Good build quality. Took a picture of the internals in case anyone is curious.
A**R
It is doing great, before I installed it we kept losing power ...
It is doing great,before I installed it we kept losing power to our equipment.Thank You for a great product. Dudty
N**B
Doesn't last
3 of mine now have stopped working. It starts with intermittent connection issues that become more frequent until you need to bypass it. Find another solution.
J**N
SEEMS fine, but...
I want to give this a higher rating than 3 stars, because it seems to be sturdy enough to do what it says. But: The only English in the instructions is the words "IN" and "OUT" printed in a jumble of Chinese. And the case is NOT marked "IN" or "OUT". Does the actual performance of surge/lightning protection depend entirely on the +/- alignment of diodes inside the metal shell? Or something like that? Or what?

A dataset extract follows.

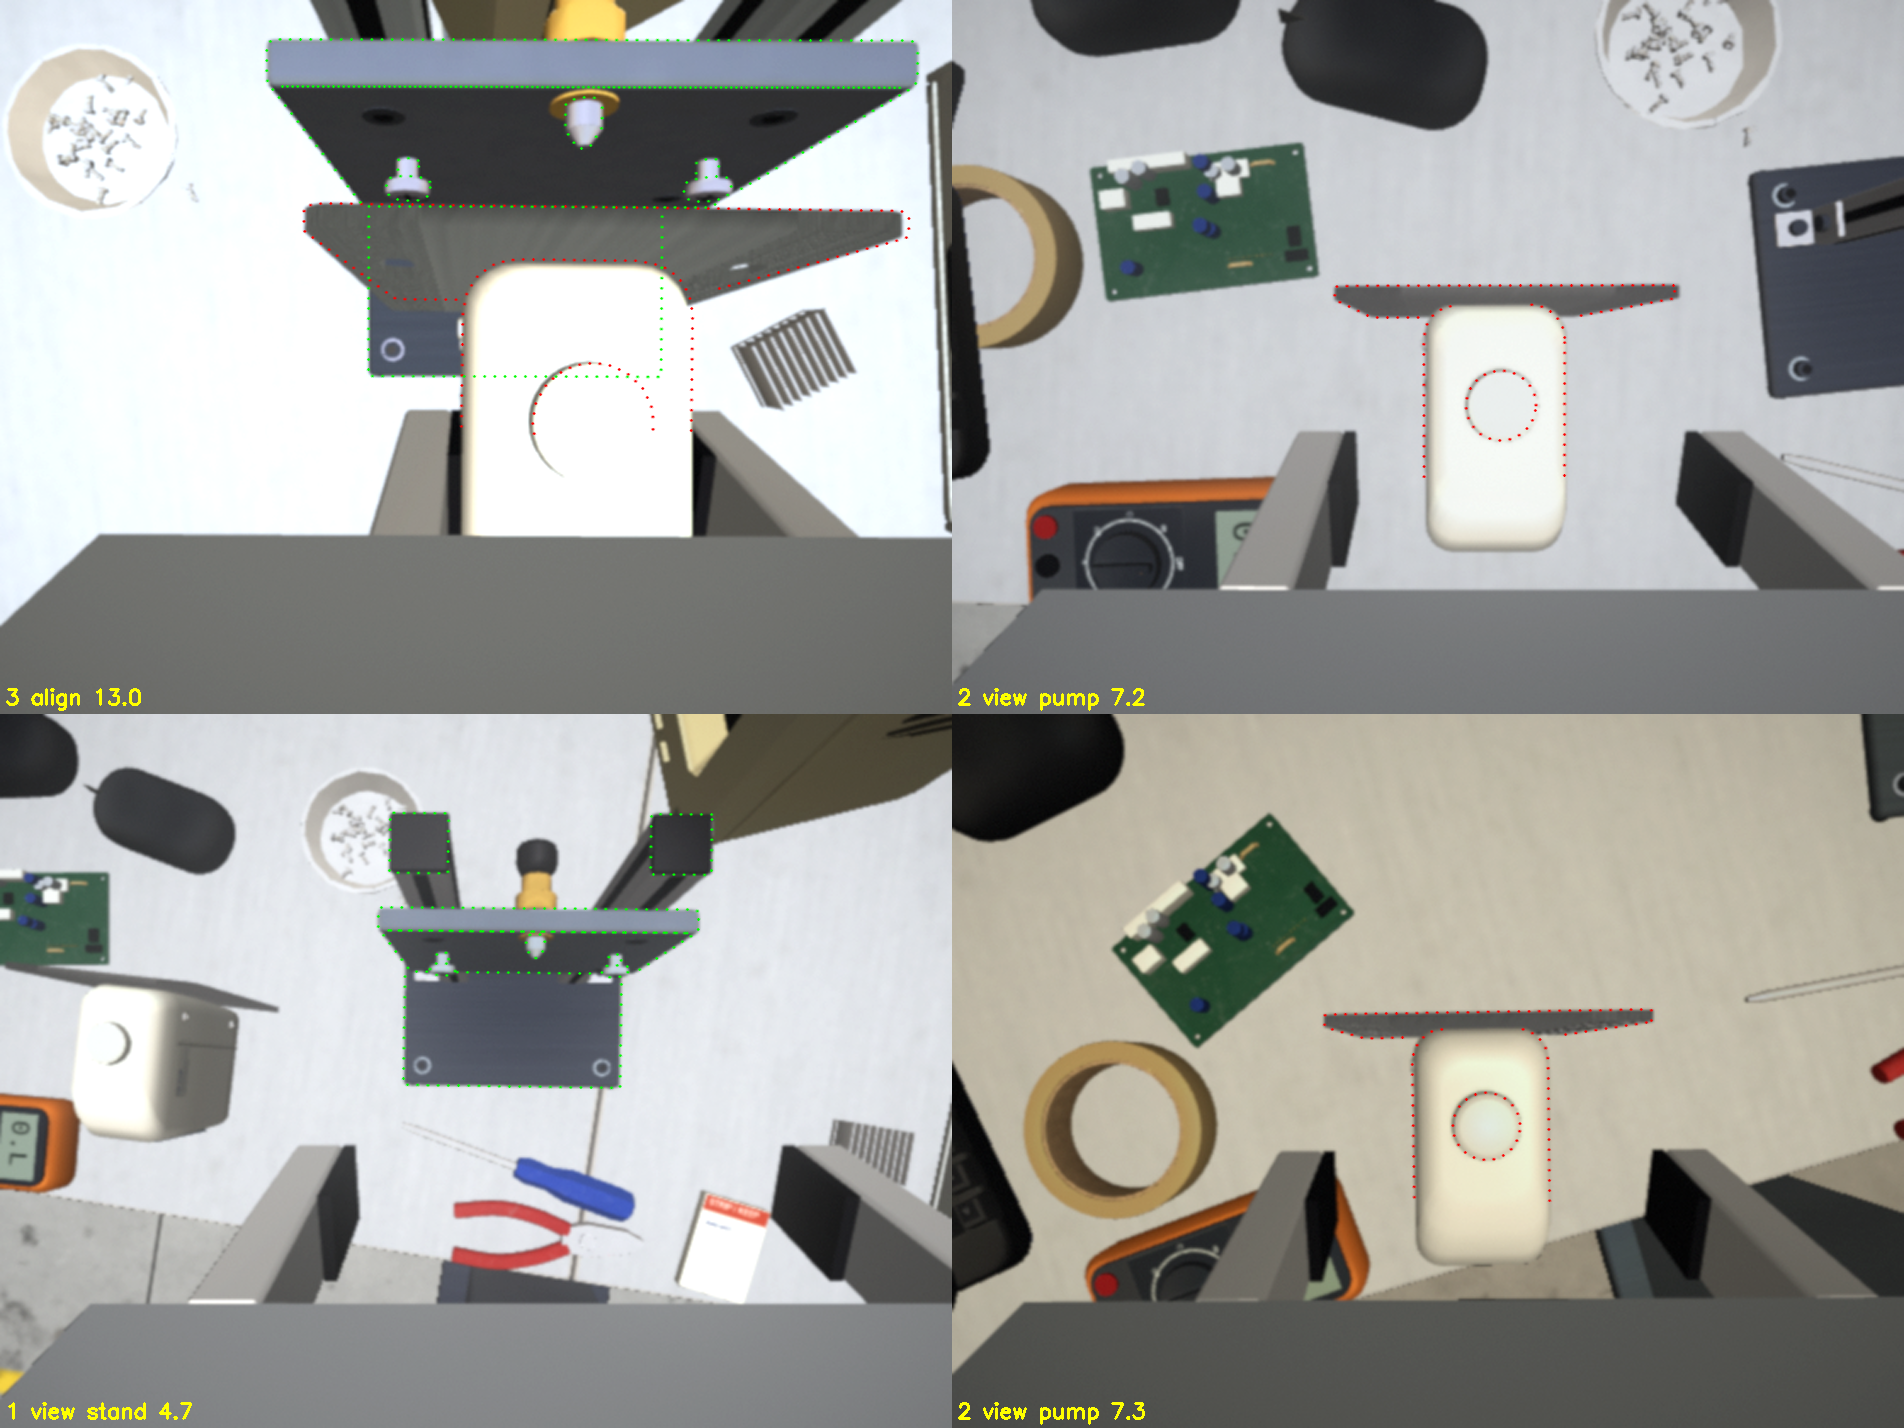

Why do the instructions bother to mention "IN" and "OUT" unless it's important for some reason, and then why isn't the body of the protector marked to indicate which is "IN" and which is "OUT"? For now all I can do is hope.The only thing I can say right now is it doesn't appear to affect my network throughput at all.
V**L
Only con so far is the total lack of documentation
Looks like a good product, just installed mine.Before installing, I opened it and checked its insides (see pictures); I'm not an EEE, but I have some electric/electronics experience and it seemed well built: all-metal box solidly put together with 8 screws, still easy to open with just a screwdriver for inspection/maintenance/whatever, fiberglass circuit board instead of the cheaper phenolite, and solders seemed solid and correctly done.Examining the circuit board closer, I saw two soldered-through 6KE68CA (the larger black pieces near the center). Searched a little and found its datasheet, they are supposed to be "600W TRANSIENT VOLTAGE SUPPRESSOR", which is exactly what a quick-responding spark arrestor should have. Additionaly, there are 16 SMD-soldered smaller pieces, 8 for each RJ-45 connector, ie, 1 for each of each connector 8 pins, all of them labeled as only "M7". Wasn't able to figure out what those are, tho.Been in operation for about an hour: ethernet error counters on the respective interface are all zero so far, so it isn't introducing any issues.I purchased this specifically because of the metal box (I've seen plastic surge suppressors catch fire in the past and almost setting fire to the building, so I'm not risking anything with plastic here) and so far I have a good impression of it. Will post again in a few months if anything else shows up.